Les centres-villes en voie de désertification ?

Enfin, comme déjà évoqué dans une note de huit pages récemment diffusée où il s’était penché sur le fonctionnement des marchés locaux du travail, le CGET alerte sur le décalage entre lieux d’emploi et d’habitation. Alors que les bureaux ont tendance à se concentrer au cœur des pôles urbains, les actifs vont, eux, se loger de plus en plus loin, lorsqu’ils ne font pas carrément construire un pavillon dans le périurbain, là où le foncier est réputé moins cher. Une désertification des centres-villes problématique à l’heure où leur réhabilitation et leur requalification fait office de mot d’ordre…

« Outre les enjeux de durabilité que cela soulève, cela pose des questions fondamentales en termes de mobilité et d’accès à l’emploi, notamment pour les classes moyennes et les ménages les plus fragiles » analyse Louise Haran.
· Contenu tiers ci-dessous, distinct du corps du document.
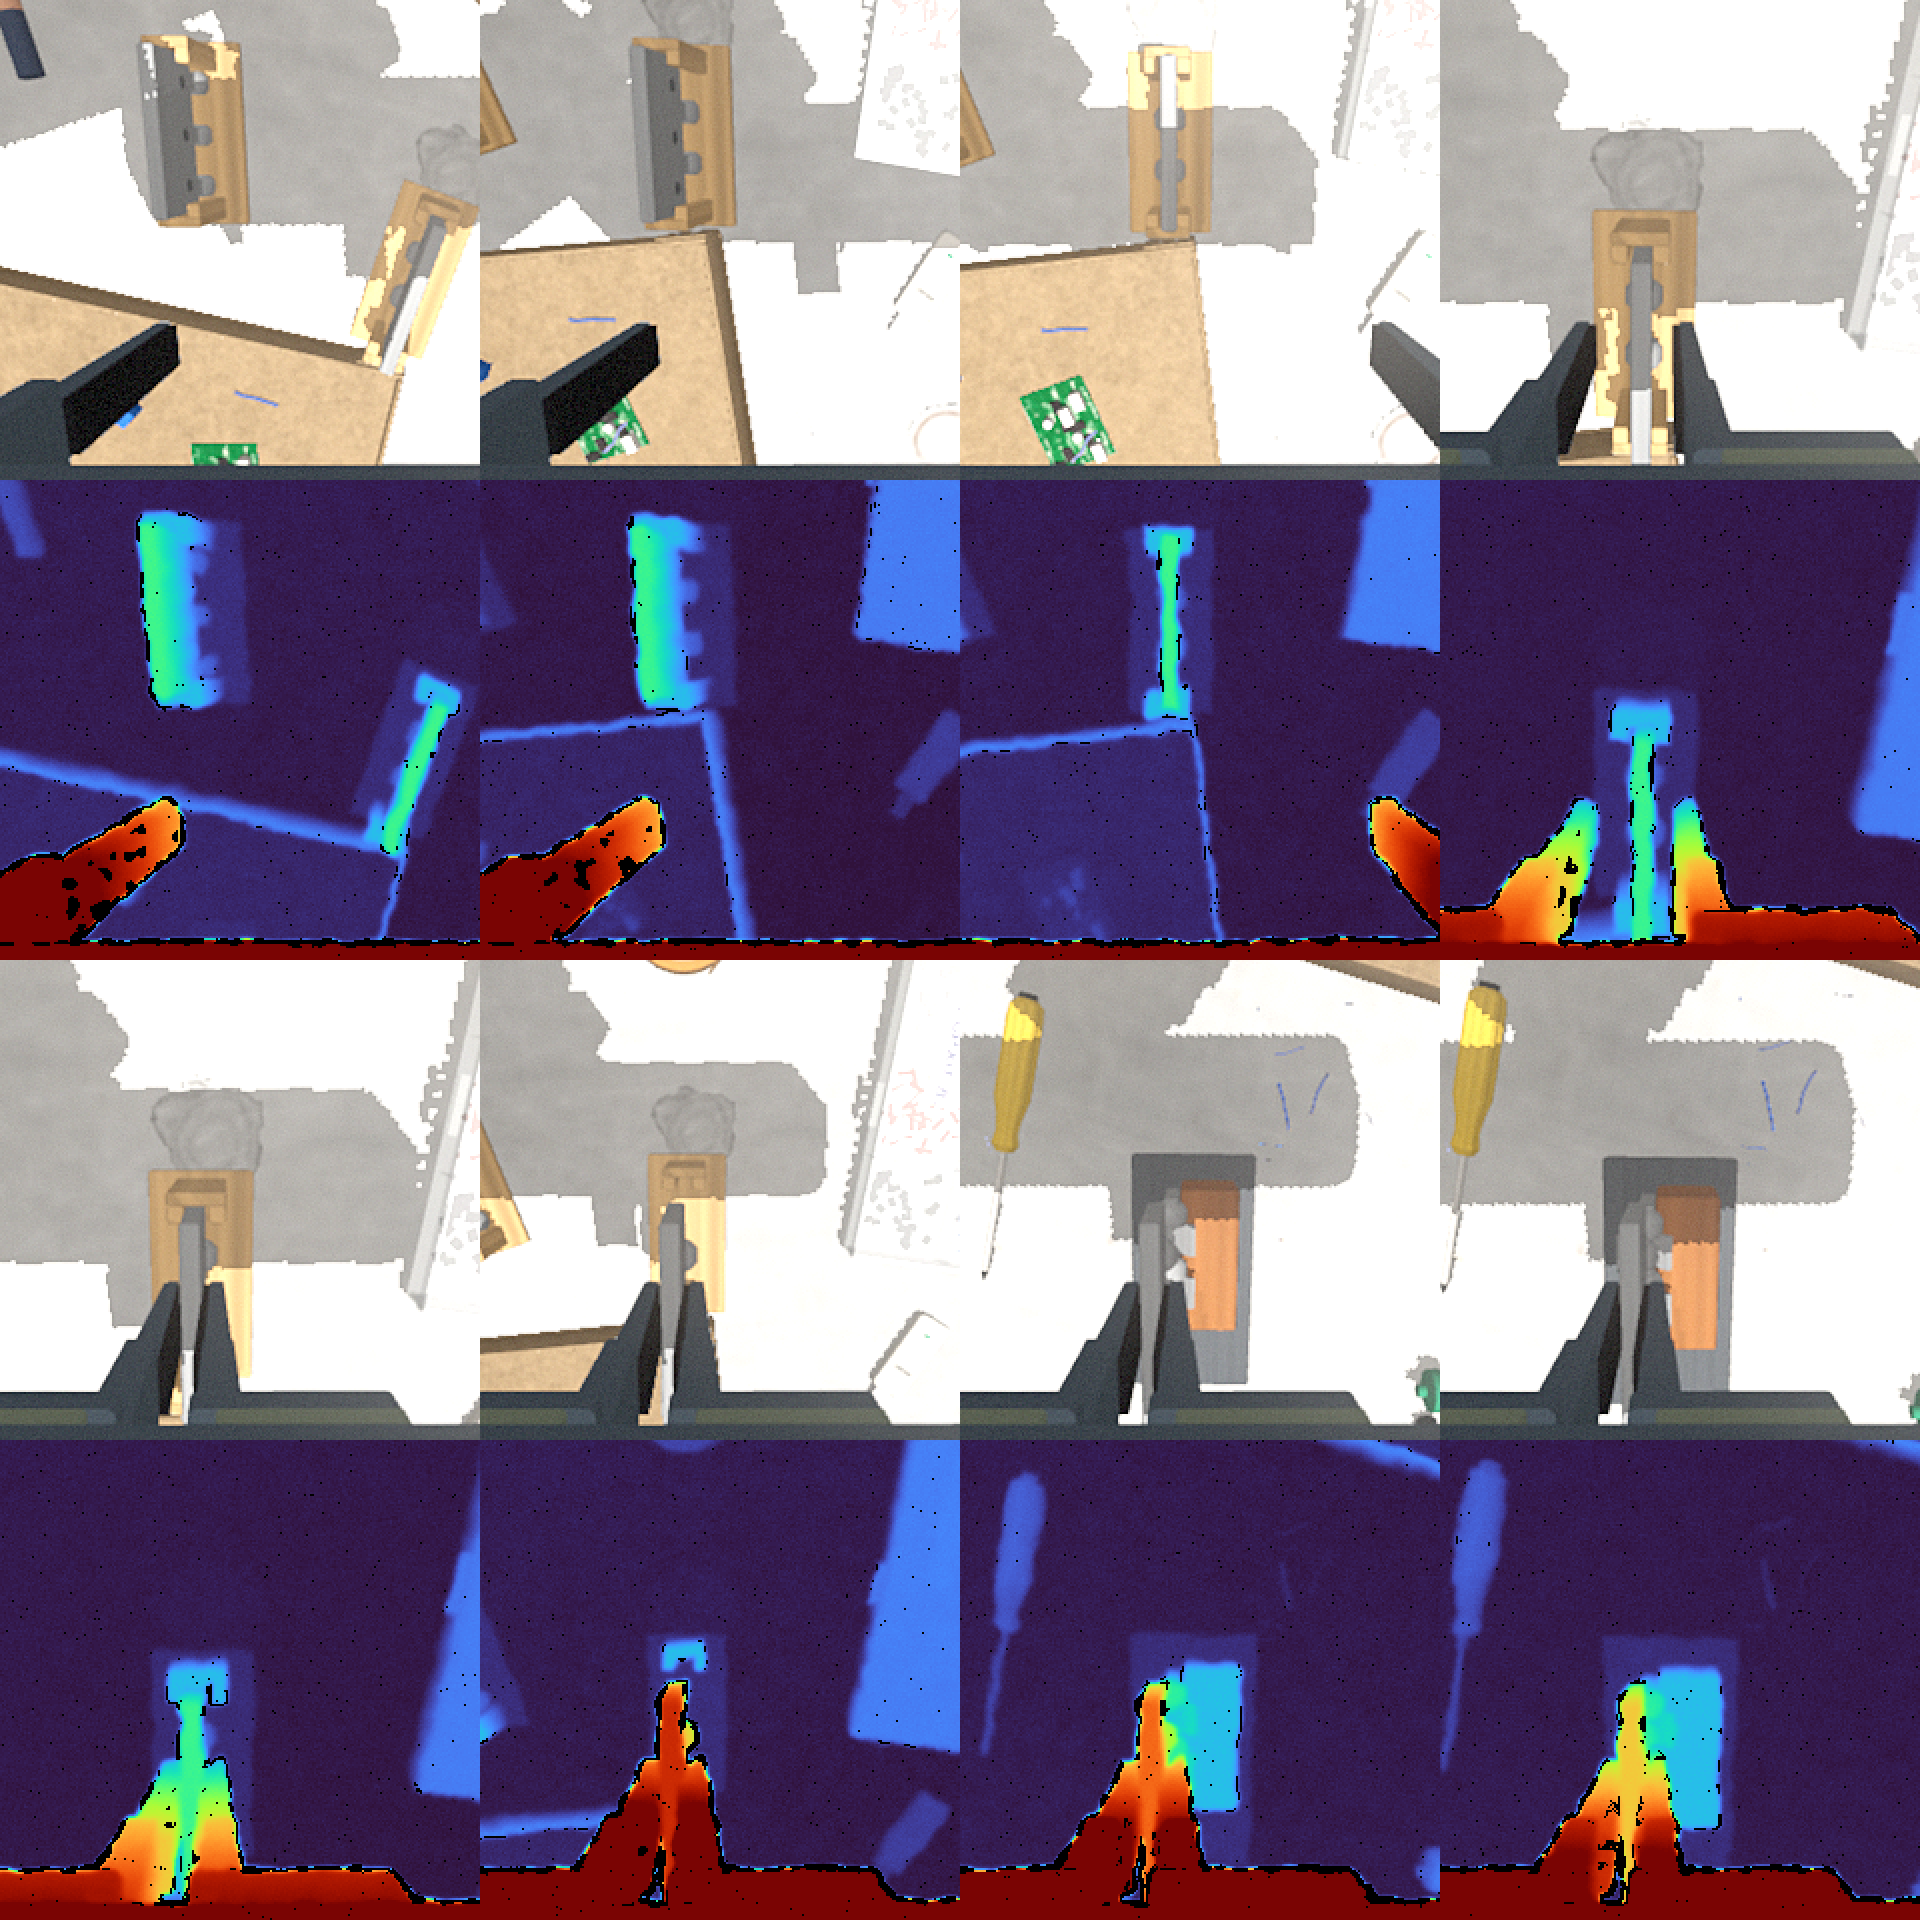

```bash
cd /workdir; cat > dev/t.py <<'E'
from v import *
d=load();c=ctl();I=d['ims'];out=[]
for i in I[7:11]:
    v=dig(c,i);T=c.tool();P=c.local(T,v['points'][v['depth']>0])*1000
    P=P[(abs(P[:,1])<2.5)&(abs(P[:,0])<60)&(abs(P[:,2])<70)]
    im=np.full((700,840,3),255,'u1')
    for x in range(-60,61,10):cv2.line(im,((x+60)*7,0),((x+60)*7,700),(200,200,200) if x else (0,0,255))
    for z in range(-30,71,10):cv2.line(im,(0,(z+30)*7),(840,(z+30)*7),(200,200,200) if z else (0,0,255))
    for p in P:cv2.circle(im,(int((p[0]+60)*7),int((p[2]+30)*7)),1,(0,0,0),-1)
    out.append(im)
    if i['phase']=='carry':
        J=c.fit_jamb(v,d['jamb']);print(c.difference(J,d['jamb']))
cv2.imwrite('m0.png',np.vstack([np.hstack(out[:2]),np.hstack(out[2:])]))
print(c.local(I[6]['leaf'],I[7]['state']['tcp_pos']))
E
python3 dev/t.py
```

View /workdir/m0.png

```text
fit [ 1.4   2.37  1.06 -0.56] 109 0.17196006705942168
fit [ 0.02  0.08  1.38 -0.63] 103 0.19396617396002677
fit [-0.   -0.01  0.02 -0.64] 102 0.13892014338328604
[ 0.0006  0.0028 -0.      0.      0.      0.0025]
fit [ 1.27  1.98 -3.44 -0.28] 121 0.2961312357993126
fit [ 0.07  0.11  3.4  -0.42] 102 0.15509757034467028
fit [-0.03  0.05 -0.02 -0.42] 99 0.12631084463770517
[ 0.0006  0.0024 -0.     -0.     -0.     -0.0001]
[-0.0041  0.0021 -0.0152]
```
Et le commissaire général à l’égalité des territoires, Jean-Michel Thornary, d’ajouter : « attention de ne pas seulement y répondre par l’extension de son réseau de transports en commun. Il ne faudrait pas que cela ait un effet contre-productif et pousse paradoxalement à l’étalement urbain. »

Les métropoles, oui, mais ce n’est pas la panacée !

Ces différentes données poussent également le CGET à nuancer le discours tenu y compris en certains hauts lieux, au sein même de l’Etat parfois, consistant à affirmer : « en dehors des métropoles, point de salut ! » « Le rôle des métropoles est important, mais il y a une infinité d’autres aires urbaines de plus petites tailles qui se montrent tout aussi si ce n’est plus performantes grâce à des spécialisations économiques ou une attractivité naturelle. Je pense au littoral Atlantique notamment » reconnaît le commissaire général à l’égalité des territoires, Jean-Michel Thornary.

« Le rôle du CGET est justement de conforter les premières à travers les pactes Etat-métropoles, et d’accompagner les secondes pour organiser le maillage territorial entre les différents territoires et ainsi tirer l’ensemble vers le haut. C’est d’autant plus important que les villes moyennes situées en dehors des zones d’influence métropolitaine jouent un rôle non négligeable : cette « armature urbaine » permet de maintenir un certain nombre de services publics dont profitent les villages et campagnes alentours » complète Jean-Christophe Beaudoin, directeur des stratégies territoriales.

Pas d’effet de taille mais une multiplicité de facteurs

En matière de développement économique, les réalités sont plus complexes que l’opposition schématique entre métropoles et France périphérique. L’effet-taille ne serait pas si déterminant, en tout cas pas moins que les spécificités géographiques pour les territoires transfrontaliers, les infrastructures d’aménagements du territoire et autres équipements structurants. « Le Très haut débit est nécessaire pour remédier à la désertification de certains territoires, mais insuffisant pour générer à lui seul de l’activité économique » tempère toutefois Jean-Michel Thornary.

Le patron du CGET enchaîne : « les centres-bourgs où il y a aujourd’hui de la création d’emplois, ce n’est ni plus ni moins que les villes dont le projet de territoire a été suffisamment bien pensé, probablement grâce à un diagnostic fin. Les acteurs locaux peuvent, pour cela, s’emparer librement des données transversales de l’Observatoire des territoires. Les services de l’Etat et le CGET sont également à leur disposition pour les aider à déterminer quel ferment est susceptible de stimuler l’attractivité d’un territoire » détaille-t-il. Une précision qui a tout l’air d’une véritable offre de services.